In attempt to identify unique protein domains that specifically recognize and bind Nα-methylation and Nα-acetylation, an unbiased stable isotope labeling of amino acids in cell culture (SILAC) liquid chromatography-mass spectrometry (LC–MS/MS) pulldown screen was performed. For pulldowns, 14 amino acid N-terminal peptides of MYL9 were synthesized in unmodified, Nα-acetylated, Nα-monomethylated, and Nα-trimethylated states. Pulldowns with unmodified MYL9 peptide were performed using protein lysate harvested from cells grown in light media. Separate pulldowns were performed with acetylated, monomethylated, or trimethylated MYL9 peptides using heavy isotope labeled protein lysate. Elutions from each modified peptide pulldown were mixed with an elution from an unmodified peptide pulldown to generate three samples that each contained light proteins that interacted with unmodified MYL9 and heavy proteins that interacted with one of the forms of modified MYL9. Proteins in these pools were identified and quantified by LC–MS/MS.
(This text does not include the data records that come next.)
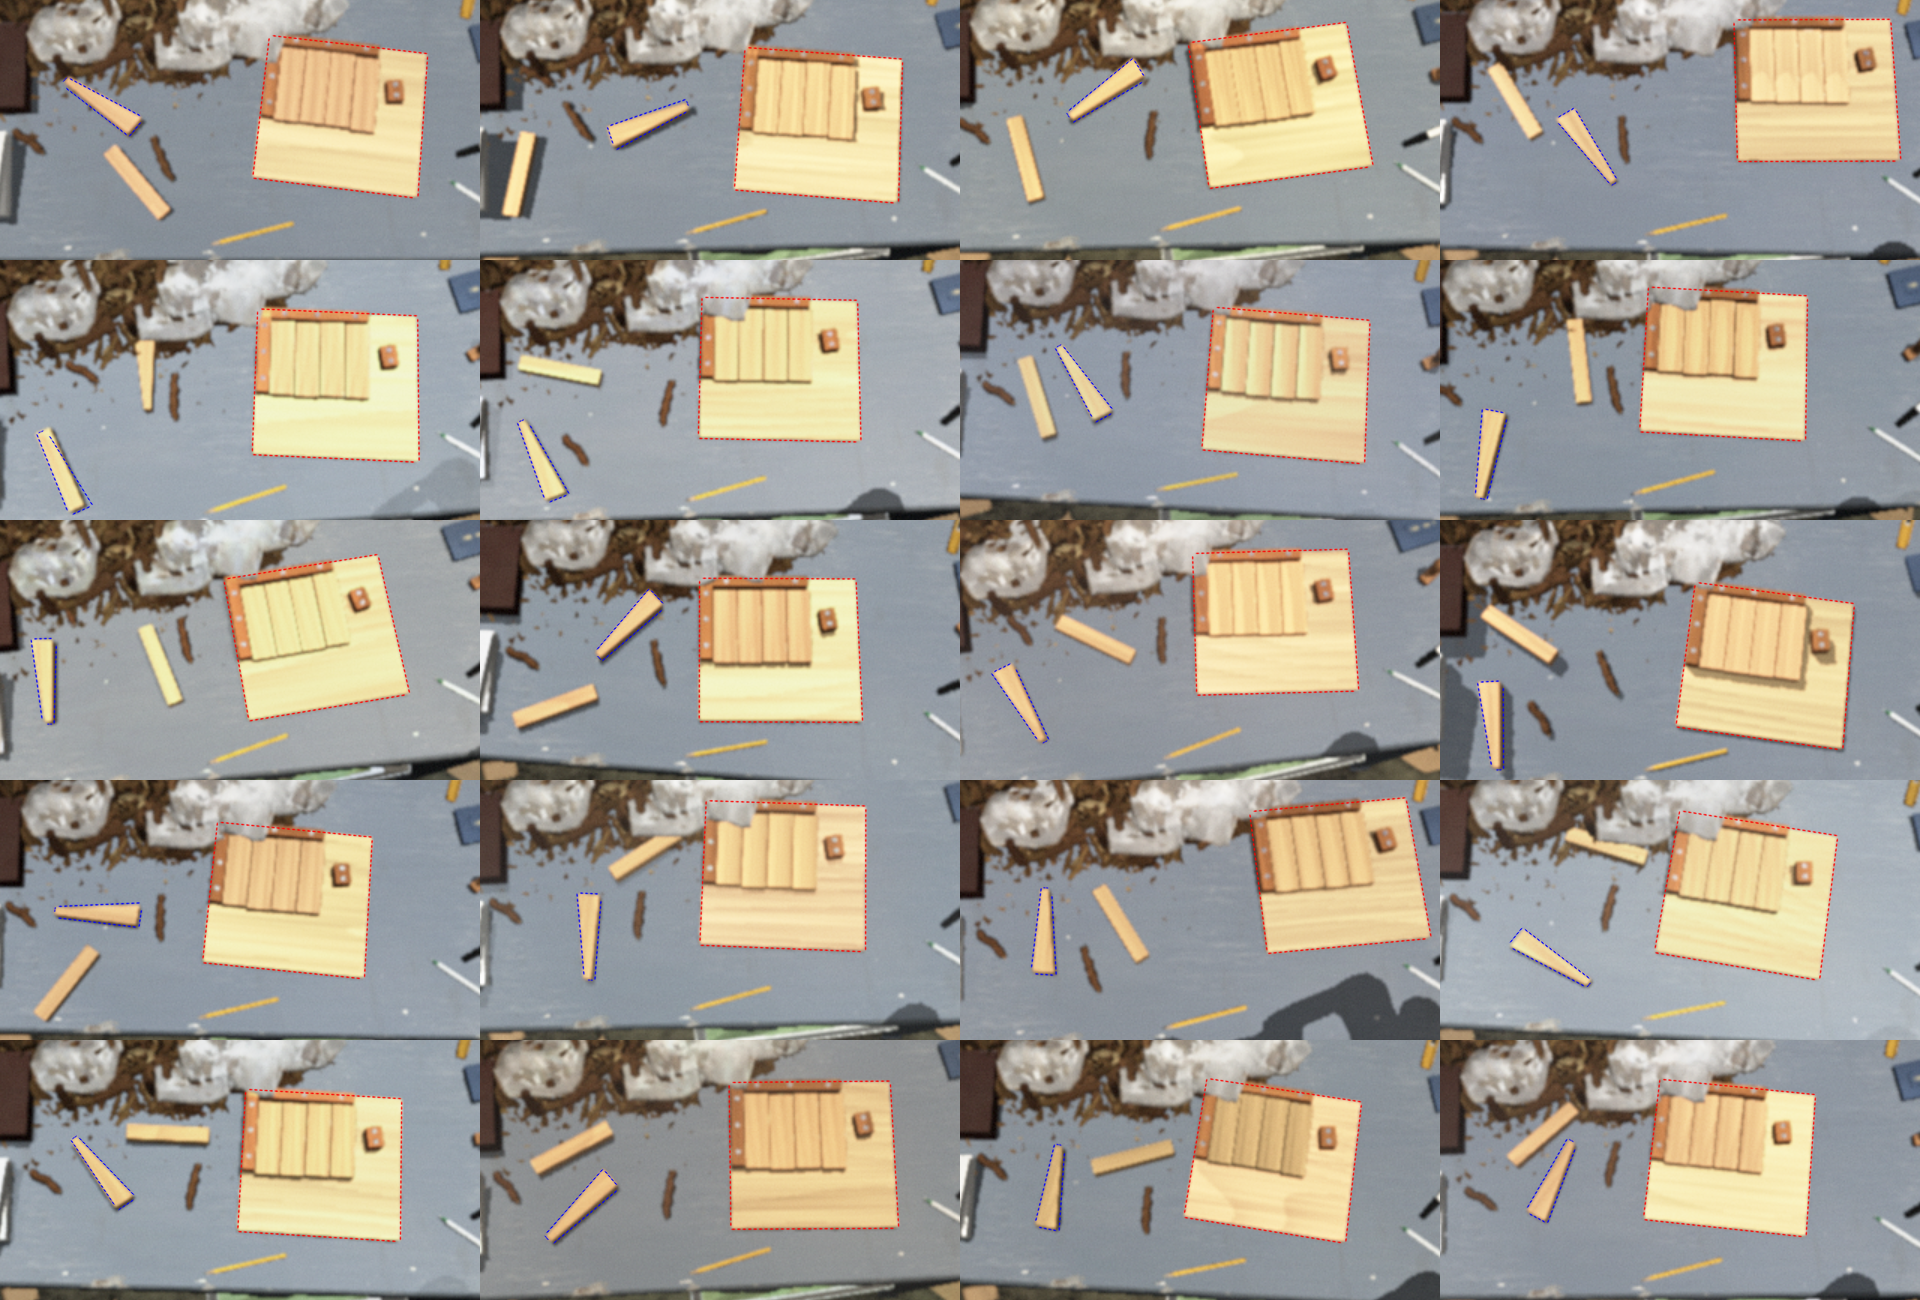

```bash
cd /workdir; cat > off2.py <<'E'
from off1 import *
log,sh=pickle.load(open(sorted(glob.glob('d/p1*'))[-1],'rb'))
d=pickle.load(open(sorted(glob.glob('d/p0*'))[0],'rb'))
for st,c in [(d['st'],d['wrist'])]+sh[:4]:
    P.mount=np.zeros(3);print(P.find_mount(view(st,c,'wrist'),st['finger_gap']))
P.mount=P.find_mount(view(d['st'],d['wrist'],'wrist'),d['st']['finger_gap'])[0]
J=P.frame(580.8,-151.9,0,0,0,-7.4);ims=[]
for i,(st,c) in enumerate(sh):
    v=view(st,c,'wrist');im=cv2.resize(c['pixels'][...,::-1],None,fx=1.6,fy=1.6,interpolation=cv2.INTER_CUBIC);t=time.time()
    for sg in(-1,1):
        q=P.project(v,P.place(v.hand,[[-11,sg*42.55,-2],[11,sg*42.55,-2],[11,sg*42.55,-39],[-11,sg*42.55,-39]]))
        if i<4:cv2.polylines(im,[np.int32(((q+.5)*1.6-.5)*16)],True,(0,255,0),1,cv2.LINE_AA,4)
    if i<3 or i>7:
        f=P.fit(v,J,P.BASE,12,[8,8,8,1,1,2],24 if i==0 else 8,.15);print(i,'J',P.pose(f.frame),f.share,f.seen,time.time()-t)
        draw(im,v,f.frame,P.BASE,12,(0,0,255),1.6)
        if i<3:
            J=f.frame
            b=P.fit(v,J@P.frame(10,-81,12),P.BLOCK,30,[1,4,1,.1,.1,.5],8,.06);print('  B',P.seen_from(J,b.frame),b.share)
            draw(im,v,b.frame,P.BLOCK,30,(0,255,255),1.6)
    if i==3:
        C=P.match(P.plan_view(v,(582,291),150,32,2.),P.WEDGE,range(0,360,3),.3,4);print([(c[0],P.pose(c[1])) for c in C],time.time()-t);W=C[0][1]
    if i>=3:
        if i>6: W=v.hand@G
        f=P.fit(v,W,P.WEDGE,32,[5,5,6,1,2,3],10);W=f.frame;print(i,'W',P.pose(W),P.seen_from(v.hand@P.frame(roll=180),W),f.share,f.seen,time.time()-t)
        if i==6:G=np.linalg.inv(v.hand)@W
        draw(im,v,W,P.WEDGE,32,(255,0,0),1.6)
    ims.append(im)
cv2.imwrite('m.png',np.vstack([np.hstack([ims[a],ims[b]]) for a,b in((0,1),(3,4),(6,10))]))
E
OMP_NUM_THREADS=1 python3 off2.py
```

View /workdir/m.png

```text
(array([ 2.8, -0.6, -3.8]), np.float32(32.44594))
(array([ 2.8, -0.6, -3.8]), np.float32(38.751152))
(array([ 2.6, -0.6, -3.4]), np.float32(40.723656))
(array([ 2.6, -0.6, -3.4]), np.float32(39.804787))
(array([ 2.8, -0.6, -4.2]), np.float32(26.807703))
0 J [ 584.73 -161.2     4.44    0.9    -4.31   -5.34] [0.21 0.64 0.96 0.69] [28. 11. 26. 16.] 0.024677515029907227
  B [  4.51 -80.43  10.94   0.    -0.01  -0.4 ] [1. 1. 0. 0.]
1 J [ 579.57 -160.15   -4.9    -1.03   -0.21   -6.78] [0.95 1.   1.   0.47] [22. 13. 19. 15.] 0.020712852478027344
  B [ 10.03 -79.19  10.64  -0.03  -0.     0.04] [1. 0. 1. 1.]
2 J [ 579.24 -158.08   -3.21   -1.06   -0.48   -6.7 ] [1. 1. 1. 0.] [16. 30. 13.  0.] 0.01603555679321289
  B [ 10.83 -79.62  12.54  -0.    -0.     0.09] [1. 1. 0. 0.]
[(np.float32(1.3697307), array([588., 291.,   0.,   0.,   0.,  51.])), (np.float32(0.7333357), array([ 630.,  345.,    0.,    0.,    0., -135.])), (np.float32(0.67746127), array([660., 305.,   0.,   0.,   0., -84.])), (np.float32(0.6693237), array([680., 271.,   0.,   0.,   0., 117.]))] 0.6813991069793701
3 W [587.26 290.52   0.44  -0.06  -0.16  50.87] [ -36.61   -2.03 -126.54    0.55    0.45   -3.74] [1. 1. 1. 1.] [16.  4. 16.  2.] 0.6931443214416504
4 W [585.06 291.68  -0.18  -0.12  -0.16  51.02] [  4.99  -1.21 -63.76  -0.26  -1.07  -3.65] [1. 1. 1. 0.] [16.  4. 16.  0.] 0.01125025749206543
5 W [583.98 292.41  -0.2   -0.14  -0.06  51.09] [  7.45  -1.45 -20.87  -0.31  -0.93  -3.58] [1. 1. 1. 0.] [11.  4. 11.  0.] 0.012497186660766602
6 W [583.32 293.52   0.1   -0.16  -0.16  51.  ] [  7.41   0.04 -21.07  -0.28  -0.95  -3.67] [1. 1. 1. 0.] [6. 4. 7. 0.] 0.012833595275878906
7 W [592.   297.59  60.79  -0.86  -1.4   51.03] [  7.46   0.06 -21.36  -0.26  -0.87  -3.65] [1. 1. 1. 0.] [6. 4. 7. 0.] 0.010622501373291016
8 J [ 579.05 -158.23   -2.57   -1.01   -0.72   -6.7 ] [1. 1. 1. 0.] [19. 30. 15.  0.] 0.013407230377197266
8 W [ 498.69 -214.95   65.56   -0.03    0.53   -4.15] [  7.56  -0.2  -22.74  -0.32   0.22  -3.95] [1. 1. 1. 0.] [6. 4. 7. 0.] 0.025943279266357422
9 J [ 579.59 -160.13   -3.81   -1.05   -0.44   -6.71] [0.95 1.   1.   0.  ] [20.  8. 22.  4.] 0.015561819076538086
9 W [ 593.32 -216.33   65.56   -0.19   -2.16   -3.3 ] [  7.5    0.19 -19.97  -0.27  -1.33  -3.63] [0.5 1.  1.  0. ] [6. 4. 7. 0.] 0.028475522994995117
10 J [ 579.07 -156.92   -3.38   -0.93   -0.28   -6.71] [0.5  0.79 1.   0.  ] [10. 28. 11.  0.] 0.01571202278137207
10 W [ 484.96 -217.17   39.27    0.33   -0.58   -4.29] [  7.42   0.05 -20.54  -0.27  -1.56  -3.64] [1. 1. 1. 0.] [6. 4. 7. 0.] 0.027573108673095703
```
Each sample yielded ~1300 protein identifications, with 1611 total proteins identified across all three-sample pairs. Only proteins that had a SILAC ratio (peptides identified in both light and heavy states) were included for further analysis, resulting in ~650 proteins per sample pair. Of these 650, there were only six candidate interactors that showed increased binding to modified MYL9 (Figure 6C,D). Interestingly, Nα-modification of MYL9 predominantly reduced protein–protein interactions, and this was most striking for Nα-monomethylated and trimethylated MYL9. While Nα-acetylated MYL9 peptide only showed 22 downregulated protein interactions as compared with unmodified MYL9 peptide, mono and trimethylated MYL9 peptides each showed ~300 down-regulated interactions (Figure 6C). Interestingly, many of the genes that showed down-regulated binding to Nα-methyl-MYL9 were involved in cytoskeletal regulation (Figure 6E), which supports a model of Nα-methylation being able to block the cytoplasmic roles of MYL9. We selected up-regulated and down-regulated interactors for further validation by peptide pulldowns followed by Western blot. The increased binding of PSMD7 and HEXIM2 to Nα-acetyl-MYL9 did not reproduce but the decreased binding of Cofilin-1 to Nα-methyl-MYL9 was reproducible (Figure 6F). These results indicate that the small number of enhanced binding interactions seen with modified MYL9 as compared with unmodified MYL9 may have been artifactual and that blocking protein–protein interactions, as opposed to promoting protein–protein interactions, may be an important regulatory feature of MYL9 Nα-methylation.